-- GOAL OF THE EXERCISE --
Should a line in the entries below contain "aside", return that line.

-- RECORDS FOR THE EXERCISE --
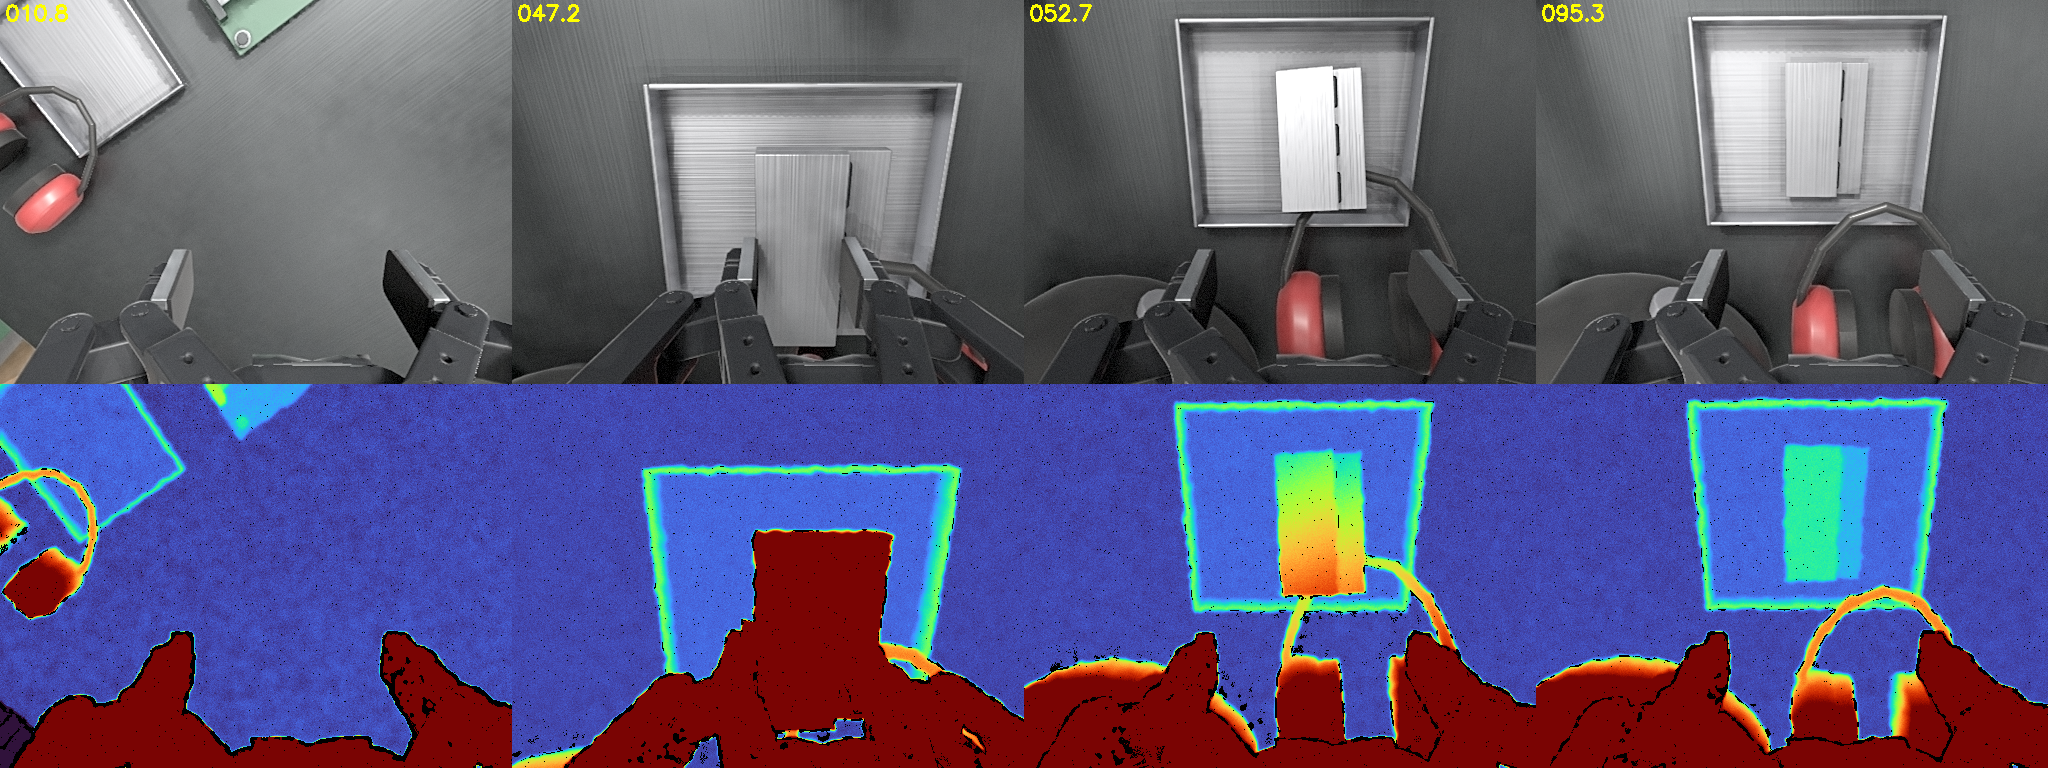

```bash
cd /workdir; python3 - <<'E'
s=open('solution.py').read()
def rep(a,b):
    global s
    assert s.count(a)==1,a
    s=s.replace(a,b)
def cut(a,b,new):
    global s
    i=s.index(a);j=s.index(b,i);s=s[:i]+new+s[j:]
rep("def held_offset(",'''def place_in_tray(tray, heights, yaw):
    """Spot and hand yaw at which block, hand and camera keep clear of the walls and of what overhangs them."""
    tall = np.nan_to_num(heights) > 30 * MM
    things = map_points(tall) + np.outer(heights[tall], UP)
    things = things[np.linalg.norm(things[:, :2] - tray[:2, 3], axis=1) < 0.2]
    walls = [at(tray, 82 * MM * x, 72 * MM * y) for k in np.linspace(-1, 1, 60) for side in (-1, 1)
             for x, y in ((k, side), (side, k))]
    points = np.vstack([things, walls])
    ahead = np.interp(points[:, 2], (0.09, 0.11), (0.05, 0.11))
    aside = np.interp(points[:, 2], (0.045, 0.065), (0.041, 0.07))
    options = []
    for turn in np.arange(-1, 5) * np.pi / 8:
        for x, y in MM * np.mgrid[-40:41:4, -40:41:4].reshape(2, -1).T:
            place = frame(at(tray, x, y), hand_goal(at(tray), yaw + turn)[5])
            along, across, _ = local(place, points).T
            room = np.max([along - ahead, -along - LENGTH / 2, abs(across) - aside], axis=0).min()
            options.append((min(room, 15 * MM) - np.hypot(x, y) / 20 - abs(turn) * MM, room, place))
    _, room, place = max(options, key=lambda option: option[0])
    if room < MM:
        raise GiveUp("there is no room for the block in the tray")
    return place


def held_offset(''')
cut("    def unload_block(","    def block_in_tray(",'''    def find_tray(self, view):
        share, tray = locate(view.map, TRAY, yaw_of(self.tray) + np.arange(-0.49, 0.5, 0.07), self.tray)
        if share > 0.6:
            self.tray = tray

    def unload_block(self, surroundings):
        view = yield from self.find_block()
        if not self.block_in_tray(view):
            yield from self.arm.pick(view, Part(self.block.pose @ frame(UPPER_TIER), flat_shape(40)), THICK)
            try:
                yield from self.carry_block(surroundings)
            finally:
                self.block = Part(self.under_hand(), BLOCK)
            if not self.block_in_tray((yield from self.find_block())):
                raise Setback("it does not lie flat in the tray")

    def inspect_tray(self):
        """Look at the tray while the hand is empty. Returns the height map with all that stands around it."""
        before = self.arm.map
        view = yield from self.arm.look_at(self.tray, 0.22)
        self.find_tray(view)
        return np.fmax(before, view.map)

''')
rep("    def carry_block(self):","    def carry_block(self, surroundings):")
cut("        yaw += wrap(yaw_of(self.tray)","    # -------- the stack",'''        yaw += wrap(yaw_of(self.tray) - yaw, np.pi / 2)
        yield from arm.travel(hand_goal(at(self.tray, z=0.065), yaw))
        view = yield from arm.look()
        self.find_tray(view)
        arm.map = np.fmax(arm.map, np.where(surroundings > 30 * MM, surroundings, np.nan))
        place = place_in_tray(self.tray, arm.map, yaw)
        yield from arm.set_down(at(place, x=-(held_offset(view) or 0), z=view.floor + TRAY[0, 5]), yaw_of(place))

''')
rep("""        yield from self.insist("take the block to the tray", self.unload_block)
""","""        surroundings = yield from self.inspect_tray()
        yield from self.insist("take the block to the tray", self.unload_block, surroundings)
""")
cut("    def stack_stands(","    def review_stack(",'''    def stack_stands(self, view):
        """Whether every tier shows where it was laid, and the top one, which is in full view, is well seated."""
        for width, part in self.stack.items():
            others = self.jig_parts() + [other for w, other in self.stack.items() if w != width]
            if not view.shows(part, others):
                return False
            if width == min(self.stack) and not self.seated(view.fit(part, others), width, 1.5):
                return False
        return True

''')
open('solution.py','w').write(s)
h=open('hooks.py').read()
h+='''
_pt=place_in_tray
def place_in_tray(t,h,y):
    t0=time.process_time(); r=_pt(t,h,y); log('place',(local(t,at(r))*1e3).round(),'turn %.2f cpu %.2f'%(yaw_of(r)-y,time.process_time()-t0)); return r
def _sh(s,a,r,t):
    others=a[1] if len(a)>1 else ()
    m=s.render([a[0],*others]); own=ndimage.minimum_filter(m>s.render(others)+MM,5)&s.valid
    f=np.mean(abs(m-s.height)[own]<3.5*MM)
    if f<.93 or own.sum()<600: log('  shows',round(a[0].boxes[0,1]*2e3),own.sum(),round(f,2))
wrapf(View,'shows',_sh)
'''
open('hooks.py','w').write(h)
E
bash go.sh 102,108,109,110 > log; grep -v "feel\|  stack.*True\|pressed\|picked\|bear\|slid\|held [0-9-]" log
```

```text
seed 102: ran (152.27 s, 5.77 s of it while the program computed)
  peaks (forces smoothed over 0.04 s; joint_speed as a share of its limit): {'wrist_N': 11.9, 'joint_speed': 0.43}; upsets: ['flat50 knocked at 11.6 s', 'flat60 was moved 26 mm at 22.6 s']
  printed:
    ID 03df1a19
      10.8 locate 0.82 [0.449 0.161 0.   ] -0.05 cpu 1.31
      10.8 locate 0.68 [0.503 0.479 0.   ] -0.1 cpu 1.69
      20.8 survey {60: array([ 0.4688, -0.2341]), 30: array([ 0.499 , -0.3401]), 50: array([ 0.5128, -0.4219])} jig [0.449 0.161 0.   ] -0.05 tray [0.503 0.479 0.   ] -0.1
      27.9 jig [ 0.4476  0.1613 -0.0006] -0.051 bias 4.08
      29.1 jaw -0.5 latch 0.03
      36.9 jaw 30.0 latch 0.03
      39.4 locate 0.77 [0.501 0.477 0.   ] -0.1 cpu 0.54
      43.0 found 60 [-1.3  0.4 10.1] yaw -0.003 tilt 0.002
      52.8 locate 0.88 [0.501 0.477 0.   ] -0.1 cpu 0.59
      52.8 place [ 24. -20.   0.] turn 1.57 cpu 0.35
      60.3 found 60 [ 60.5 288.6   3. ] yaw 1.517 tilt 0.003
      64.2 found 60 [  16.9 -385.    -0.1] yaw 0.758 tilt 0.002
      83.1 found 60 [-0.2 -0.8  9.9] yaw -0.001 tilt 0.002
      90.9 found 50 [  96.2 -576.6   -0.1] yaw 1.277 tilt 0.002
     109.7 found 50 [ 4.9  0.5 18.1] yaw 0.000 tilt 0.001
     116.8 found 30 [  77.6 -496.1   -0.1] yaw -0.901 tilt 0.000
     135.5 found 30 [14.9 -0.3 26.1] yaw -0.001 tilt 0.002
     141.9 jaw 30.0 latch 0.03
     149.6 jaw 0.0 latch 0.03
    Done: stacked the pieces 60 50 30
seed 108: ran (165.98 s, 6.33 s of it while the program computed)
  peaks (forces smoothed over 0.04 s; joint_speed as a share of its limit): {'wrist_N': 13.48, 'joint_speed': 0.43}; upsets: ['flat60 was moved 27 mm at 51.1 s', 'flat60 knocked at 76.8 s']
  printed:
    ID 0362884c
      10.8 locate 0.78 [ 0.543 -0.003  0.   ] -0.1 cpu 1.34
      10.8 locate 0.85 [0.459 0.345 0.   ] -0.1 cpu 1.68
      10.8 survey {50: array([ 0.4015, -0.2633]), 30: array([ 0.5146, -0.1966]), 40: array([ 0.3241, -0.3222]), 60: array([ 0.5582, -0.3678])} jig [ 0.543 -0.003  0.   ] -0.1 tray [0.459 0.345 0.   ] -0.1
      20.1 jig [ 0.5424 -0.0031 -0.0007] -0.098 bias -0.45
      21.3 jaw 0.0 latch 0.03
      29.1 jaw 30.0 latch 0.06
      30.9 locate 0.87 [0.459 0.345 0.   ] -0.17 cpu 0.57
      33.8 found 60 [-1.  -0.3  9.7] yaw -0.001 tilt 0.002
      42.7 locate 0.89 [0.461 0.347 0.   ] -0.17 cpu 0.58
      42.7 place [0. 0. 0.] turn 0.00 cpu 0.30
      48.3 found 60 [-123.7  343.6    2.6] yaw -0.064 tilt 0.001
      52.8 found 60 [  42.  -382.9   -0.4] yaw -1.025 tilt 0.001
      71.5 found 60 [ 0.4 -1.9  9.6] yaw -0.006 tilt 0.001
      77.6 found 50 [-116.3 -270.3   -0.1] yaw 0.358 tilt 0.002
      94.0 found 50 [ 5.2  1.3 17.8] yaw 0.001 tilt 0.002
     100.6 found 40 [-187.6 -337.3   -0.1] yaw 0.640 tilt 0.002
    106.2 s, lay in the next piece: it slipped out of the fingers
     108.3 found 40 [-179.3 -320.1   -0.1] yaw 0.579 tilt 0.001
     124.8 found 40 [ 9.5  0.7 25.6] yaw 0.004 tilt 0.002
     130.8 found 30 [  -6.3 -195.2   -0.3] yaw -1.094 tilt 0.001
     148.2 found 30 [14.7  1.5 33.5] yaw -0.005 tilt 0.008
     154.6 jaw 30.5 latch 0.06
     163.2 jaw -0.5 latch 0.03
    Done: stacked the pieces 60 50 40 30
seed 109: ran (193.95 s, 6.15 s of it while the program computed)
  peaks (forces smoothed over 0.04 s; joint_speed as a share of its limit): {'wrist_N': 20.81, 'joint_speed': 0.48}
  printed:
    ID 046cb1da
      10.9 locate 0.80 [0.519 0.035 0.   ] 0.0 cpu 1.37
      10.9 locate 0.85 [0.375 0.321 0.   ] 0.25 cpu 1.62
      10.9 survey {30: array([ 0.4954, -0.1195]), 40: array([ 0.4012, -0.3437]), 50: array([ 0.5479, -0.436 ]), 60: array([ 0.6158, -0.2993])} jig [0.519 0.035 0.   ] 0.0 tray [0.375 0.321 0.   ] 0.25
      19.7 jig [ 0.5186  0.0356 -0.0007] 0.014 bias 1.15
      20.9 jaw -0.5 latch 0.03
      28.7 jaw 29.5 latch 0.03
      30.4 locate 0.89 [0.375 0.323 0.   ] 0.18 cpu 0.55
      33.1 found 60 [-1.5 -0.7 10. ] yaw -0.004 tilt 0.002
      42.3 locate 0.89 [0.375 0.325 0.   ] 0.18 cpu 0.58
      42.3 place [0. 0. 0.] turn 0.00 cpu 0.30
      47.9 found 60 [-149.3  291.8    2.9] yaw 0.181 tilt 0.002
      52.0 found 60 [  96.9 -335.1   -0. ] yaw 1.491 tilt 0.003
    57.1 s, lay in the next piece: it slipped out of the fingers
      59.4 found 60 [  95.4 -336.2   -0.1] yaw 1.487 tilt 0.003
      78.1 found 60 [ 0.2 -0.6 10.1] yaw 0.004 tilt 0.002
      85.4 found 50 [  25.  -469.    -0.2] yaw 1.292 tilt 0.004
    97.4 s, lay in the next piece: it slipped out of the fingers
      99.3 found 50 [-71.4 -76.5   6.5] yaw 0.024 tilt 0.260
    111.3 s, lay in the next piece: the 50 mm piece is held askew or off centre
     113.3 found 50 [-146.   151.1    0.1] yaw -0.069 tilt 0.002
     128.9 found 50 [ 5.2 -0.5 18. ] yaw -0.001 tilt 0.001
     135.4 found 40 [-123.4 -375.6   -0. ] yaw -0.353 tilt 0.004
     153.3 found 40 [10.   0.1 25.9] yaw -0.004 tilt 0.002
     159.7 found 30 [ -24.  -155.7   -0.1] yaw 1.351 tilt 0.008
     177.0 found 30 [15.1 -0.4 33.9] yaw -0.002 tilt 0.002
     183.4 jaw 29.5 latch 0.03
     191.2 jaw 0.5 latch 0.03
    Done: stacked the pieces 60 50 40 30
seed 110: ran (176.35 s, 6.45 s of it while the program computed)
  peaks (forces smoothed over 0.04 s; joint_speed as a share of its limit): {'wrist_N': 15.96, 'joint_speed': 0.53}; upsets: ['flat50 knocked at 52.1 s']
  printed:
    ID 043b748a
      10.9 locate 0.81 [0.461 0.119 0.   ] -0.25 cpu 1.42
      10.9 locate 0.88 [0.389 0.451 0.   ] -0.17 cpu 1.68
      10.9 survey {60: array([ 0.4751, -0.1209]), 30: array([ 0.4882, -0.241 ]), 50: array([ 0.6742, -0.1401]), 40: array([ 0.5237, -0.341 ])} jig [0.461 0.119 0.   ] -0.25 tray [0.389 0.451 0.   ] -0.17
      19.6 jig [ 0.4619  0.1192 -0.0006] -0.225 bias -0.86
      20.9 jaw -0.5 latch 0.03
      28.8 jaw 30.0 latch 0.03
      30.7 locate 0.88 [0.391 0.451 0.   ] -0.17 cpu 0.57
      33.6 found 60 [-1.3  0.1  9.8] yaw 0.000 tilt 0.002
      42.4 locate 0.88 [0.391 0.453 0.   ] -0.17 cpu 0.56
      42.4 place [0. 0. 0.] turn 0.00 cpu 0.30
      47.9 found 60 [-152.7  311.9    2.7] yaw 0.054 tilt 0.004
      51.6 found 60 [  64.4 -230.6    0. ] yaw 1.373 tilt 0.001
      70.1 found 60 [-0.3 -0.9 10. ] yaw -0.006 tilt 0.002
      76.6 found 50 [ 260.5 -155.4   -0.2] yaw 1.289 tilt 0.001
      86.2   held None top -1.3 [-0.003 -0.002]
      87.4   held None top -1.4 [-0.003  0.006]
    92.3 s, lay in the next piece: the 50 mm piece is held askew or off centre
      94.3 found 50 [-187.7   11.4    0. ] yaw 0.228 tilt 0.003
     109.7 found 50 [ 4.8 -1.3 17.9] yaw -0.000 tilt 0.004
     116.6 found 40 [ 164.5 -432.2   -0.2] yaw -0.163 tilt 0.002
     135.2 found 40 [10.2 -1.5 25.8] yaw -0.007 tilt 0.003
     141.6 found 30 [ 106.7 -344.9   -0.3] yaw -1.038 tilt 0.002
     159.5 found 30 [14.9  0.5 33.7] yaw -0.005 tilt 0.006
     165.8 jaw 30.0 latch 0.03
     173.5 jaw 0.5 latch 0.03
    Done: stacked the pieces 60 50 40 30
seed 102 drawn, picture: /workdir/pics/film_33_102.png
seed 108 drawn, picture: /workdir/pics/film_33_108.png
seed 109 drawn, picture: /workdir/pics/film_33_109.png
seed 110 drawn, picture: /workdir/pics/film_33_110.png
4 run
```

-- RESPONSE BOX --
    aside = np.interp(points[:, 2], (0.045, 0.065), (0.041, 0.07))
            room = np.max([along - ahead, -along - LENGTH / 2, abs(across) - aside], axis=0).min()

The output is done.